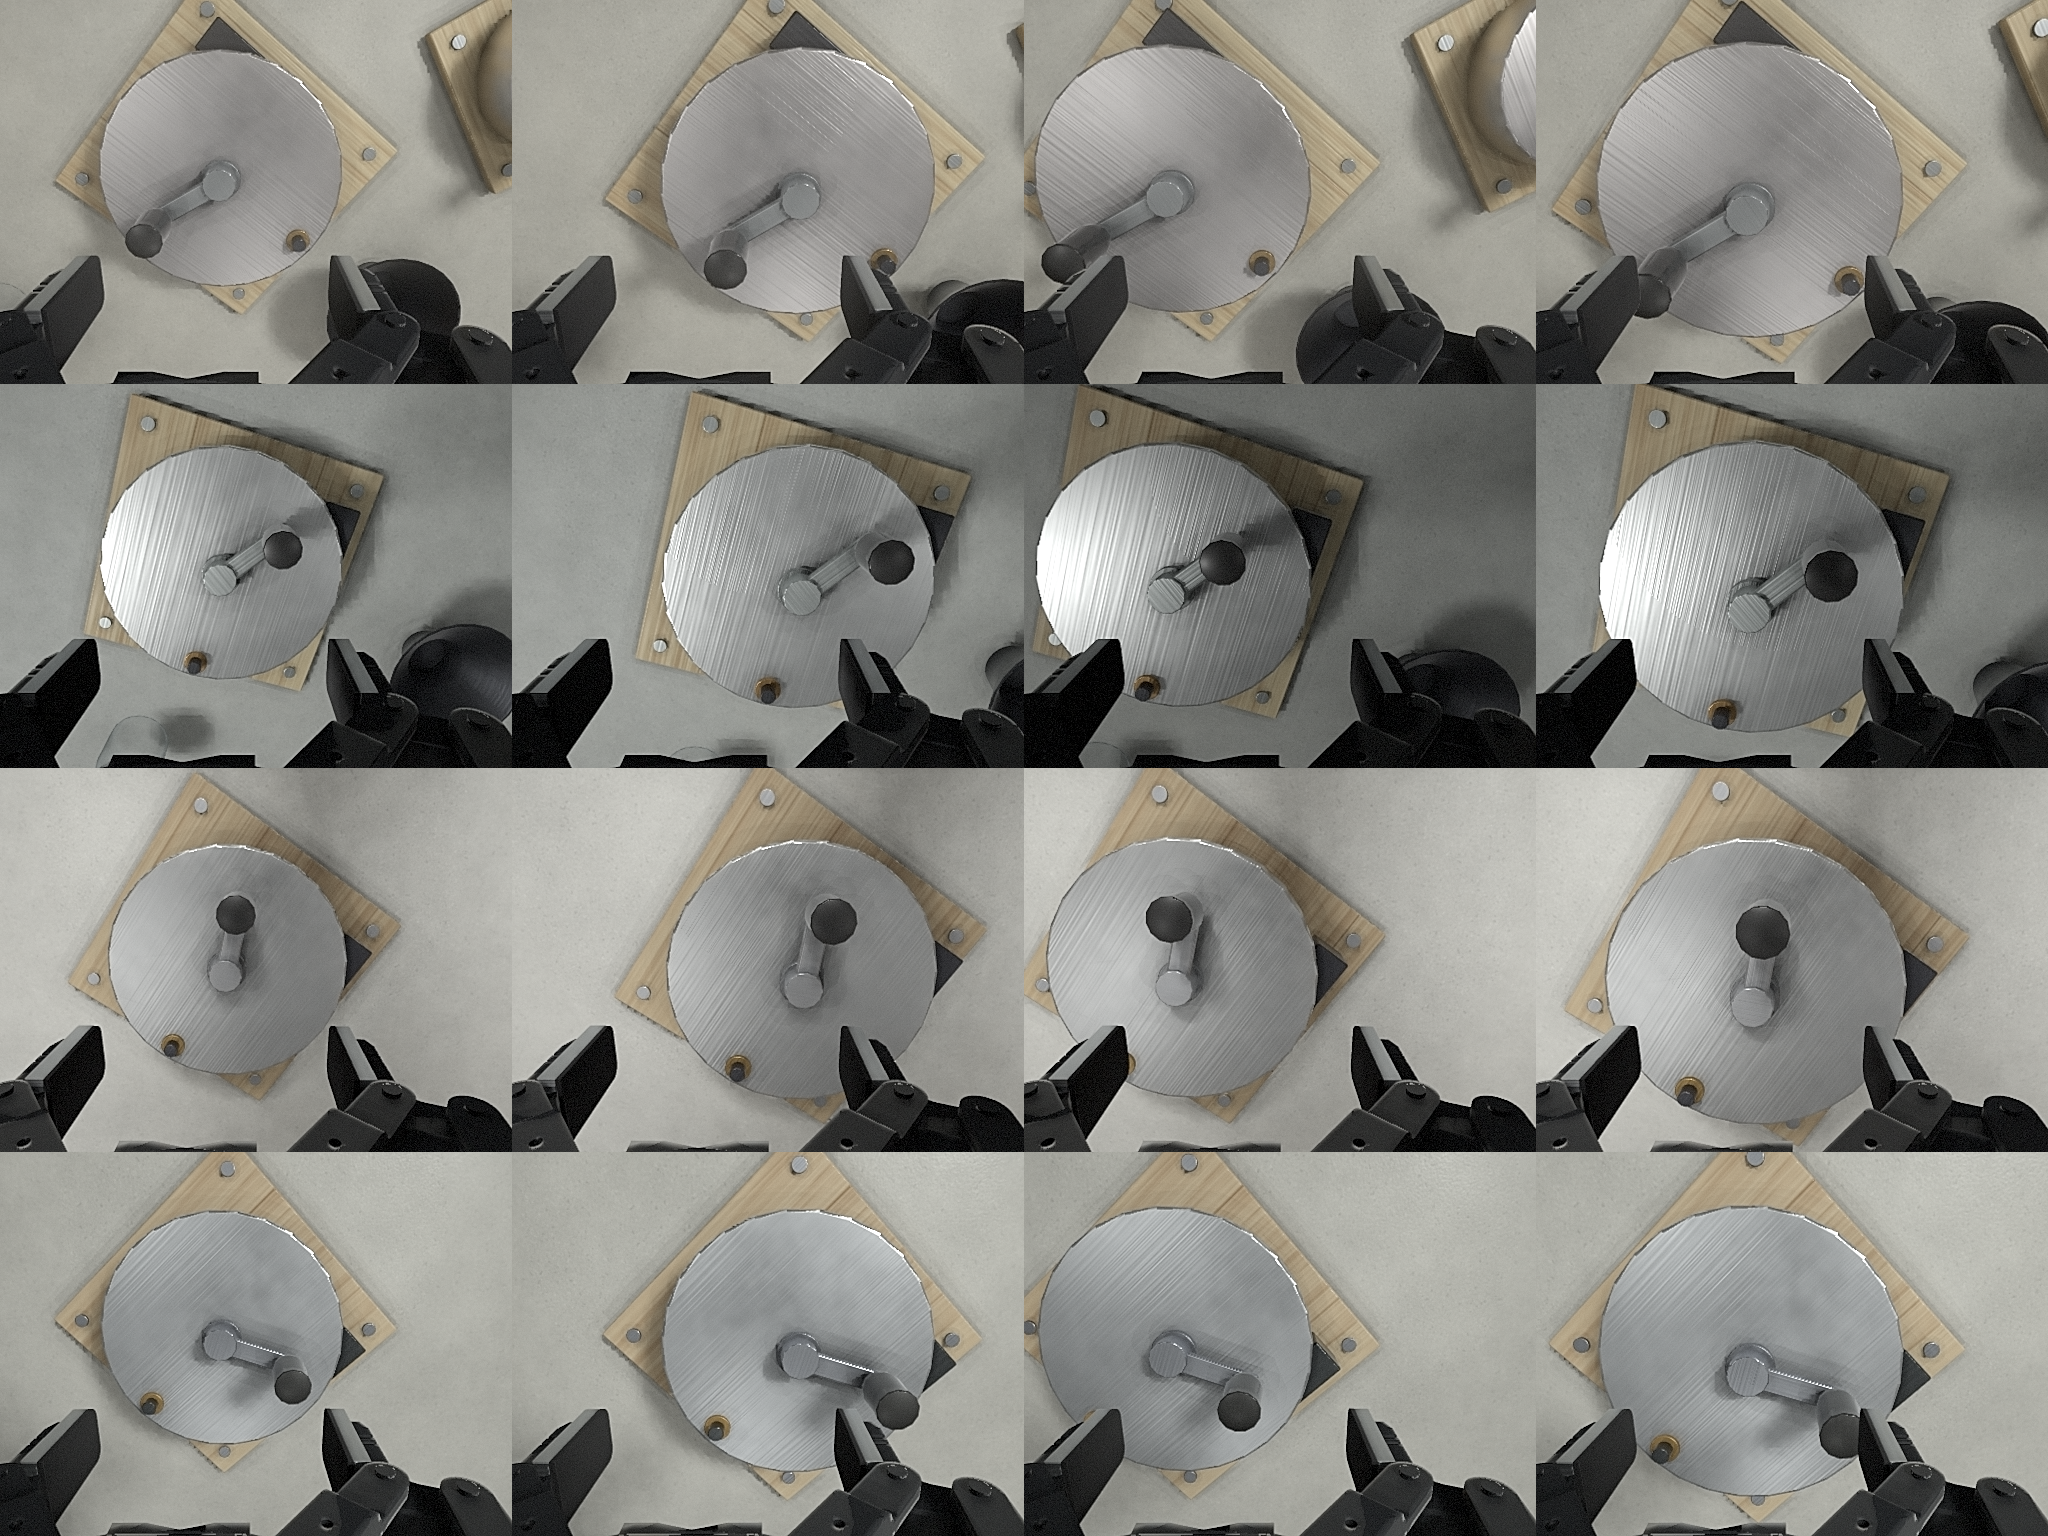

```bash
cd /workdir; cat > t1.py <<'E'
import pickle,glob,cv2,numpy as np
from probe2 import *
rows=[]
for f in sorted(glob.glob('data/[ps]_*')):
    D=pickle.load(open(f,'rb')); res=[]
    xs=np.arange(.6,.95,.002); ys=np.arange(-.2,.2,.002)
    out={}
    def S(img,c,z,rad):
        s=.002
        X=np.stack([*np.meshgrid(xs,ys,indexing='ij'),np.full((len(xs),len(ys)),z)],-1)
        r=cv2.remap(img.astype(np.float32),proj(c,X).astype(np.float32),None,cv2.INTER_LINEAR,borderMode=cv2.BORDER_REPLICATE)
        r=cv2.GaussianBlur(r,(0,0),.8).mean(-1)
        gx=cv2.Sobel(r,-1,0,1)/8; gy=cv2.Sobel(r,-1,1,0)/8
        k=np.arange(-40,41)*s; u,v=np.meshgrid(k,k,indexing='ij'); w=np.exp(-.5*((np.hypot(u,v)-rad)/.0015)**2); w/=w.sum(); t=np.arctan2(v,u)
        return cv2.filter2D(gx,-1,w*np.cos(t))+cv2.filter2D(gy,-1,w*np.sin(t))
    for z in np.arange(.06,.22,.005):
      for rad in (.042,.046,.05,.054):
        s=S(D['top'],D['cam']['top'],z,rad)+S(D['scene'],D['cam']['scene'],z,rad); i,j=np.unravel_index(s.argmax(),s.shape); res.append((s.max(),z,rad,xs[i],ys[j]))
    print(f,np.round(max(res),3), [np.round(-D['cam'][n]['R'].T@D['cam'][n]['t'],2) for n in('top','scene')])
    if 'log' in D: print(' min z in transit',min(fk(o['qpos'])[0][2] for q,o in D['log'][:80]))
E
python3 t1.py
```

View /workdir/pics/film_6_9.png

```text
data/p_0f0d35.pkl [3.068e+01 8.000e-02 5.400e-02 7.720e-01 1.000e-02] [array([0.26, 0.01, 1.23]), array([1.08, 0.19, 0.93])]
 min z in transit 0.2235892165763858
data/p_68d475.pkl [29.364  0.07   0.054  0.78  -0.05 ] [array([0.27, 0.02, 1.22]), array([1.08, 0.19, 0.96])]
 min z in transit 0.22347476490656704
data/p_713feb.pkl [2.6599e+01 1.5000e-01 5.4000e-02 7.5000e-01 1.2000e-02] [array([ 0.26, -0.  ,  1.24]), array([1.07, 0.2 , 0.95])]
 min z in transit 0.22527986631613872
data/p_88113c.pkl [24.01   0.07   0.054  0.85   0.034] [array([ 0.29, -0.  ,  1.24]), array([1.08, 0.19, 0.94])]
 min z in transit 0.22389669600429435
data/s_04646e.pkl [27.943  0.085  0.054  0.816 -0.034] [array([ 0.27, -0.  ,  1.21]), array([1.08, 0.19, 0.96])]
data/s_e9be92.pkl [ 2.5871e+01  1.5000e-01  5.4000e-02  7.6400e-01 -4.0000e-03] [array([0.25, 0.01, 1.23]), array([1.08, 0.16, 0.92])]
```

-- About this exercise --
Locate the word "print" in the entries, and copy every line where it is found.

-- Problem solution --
    print(f,np.round(max(res),3), [np.round(-D['cam'][n]['R'].T@D['cam'][n]['t'],2) for n in('top','scene')])
    if 'log' in D: print(' min z in transit',min(fk(o['qpos'])[0][2] for q,o in D['log'][:80]))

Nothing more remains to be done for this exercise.